- Russian: Дневник директора школы
- Directed by: Boris Frumin
- Written by: Anatoli Grebnev
- Starring: Oleg Borisov; Iya Savvina; Alla Pokrovskaya; Aleksandr Snykov; Lyudmila Gurchenko;
- Cinematography: Aleksei Gambaryan
- Edited by: T. Denisova
- Music by: Viktor Lebedev
- Production company: Lenfilm
- Release date: 1975;
- Running time: 73 min.
- Country: Soviet Union
- Language: Russian

= Diary of a School Director =

Diary of a School Director (Дневник директора школы) is a 1975 Soviet drama film directed by Boris Frumin.

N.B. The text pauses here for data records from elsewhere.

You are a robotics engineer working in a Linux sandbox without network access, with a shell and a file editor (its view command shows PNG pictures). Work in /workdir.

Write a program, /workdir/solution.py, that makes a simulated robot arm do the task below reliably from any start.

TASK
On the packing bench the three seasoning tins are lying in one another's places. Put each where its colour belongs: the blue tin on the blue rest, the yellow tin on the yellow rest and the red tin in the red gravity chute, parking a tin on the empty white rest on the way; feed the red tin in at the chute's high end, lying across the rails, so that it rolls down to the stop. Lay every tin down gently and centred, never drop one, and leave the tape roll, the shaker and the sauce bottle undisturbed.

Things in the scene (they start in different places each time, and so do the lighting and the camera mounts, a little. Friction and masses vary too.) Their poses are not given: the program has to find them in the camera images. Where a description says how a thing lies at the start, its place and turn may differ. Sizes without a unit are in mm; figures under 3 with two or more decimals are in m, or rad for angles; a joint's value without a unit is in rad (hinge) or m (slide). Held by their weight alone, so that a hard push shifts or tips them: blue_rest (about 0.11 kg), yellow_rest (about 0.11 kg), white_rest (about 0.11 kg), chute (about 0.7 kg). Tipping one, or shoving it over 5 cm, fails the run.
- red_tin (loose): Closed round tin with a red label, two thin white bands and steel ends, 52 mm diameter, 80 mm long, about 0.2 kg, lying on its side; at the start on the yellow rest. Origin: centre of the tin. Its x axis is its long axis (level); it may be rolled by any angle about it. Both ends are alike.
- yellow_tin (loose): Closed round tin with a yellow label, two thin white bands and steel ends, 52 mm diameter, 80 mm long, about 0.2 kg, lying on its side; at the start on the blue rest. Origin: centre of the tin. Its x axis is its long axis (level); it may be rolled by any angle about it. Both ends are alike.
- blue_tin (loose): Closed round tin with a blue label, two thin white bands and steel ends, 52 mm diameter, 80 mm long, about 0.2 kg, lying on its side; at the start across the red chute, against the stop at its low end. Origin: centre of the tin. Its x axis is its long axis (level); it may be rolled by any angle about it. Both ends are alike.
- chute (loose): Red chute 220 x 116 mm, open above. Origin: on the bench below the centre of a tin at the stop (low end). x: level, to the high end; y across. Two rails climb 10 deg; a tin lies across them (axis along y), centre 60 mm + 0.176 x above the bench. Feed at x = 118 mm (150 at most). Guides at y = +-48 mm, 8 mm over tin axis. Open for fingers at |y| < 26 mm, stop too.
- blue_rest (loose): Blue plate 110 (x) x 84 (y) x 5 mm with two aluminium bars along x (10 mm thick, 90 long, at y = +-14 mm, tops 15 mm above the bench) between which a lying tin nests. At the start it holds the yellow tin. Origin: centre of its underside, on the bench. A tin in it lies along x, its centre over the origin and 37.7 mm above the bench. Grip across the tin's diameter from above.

The film tells about the school director, who oversees the daily life of the school, tries to understand the problems of education and conflicts with the head teacher of the school, who is also devoted to her work.

==Plot==
The story centers on the daily life of Sveshnikov, the director of Leningrad Secondary School No. 183, a former soldier and writer who found new purpose as an educator. Sveshnikov takes a dedicated, demanding approach to his role, deeply aware of the teacher’s impact on students’ lives. He strives to address contemporary issues in education, believing that traditional, one-sided teaching methods must give way to a dialogue between teacher and student, where young people’s right to their own opinions is respected.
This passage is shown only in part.